Bald schon treffen die Jungen auf weitere liebenswerte Gestalten. Da wären beispielsweise Alter Seebär O’Leary, Teresa und ihr Motorrad rasender Ehemann Furchtloser Foley, Doppelter Martin und Hundertfinger. Jeder hat seine Eigenart, die ich an der Stelle für mich behalten möchte, ebenso das Geheimnis, das Choker eines Tages aufschnappt und die Köpfe der Jungs so zerreibt wie Sand, der zwischen den Zehen liegt. Es knirscht gewaltig, die Unbeschwertheit fällt ins Meer und fließt davon.
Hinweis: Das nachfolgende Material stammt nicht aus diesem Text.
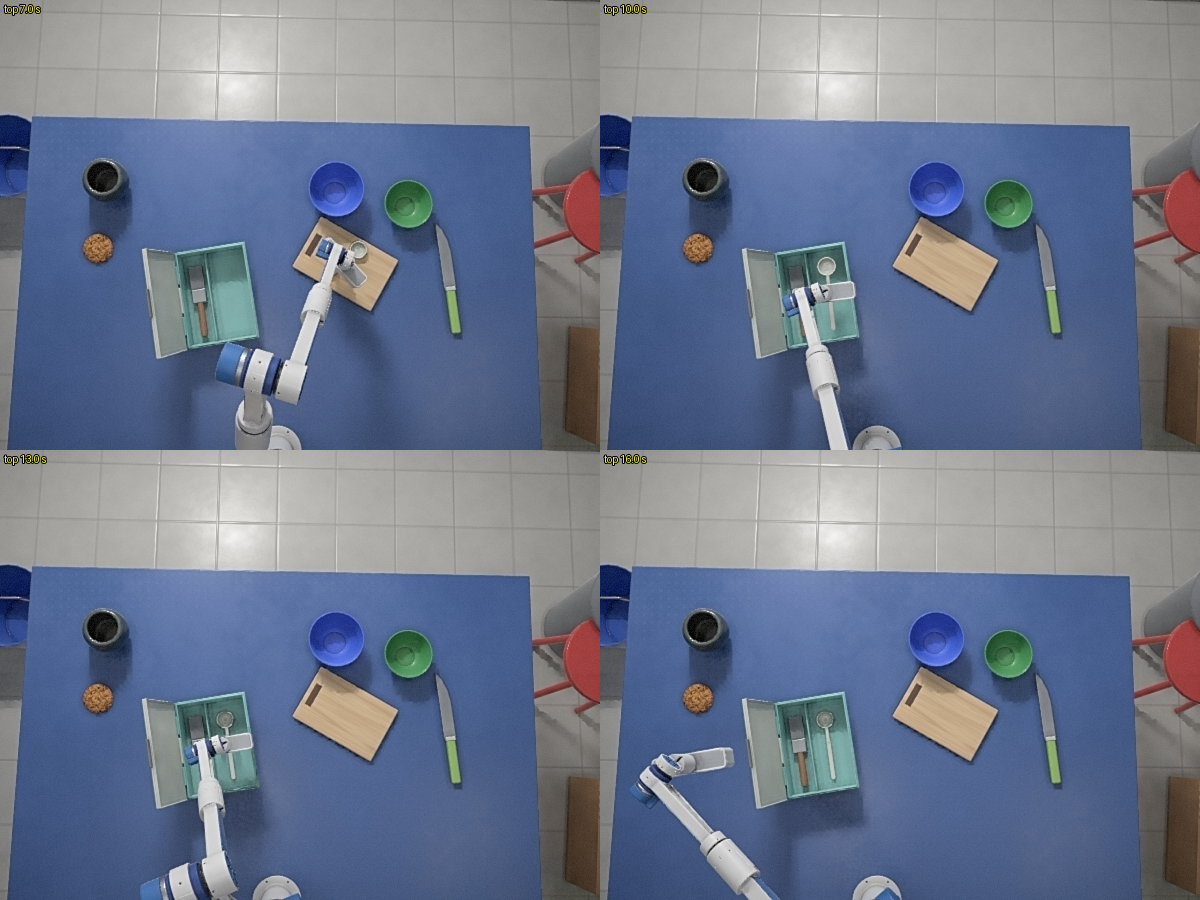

Ich habe mich anfangs mit dem Buch ein bisschen schwer getan. Die Sprache hat ihr Eigenleben, sie ist wie ein alter Motor, der langsam erwacht, erst stotternd, bald flüssiger. Im Nachhinein bin ich glücklich darüber, dass ich weiter gelesen habe und dem Zauber der Geschichte, die in den 30er Jahren spielt, gefolgt bin. Sie blieb selbst dann bei mir, als das Buch zugeschlagen neben dem Bett lag. Sie glühte vor sich hin, der australische Sommer strahlte heraus, spülte die Meeresgeräusche direkt in die Ohren und in alldem sah ich die Jungen, die sich aus der Kindheit in das nahende Erwachsenenleben bewegten. Ich genoss die Wärme der Menschen, die sich liebevoll um die einsamen Jungs kümmerten. Allein sind sie lange schon, denn im Gegensatz zu anderen Waisenkindern haben sie bisher kein neues Zuhause bekommen und sehnen sich insgeheim nach Geborgenheit. Und natürlich schwappte das große Aneinanderreiben der Jungen, das wie eine hungrige Welle auf mich zuraste, irgendwann über, riss die Leichtigkeit der Kindheit fort und hielt mich bis zum Schluss in Atem, mit einem Lächeln und einem Erschaudern gleichermaßen.

Michael Noonan.
The December Boys.
Altersempfehlung: 12 bis 13 Jahre.
Mai 2011, 256 Seiten, 7,99 €.
Baumhaus Taschenbuch.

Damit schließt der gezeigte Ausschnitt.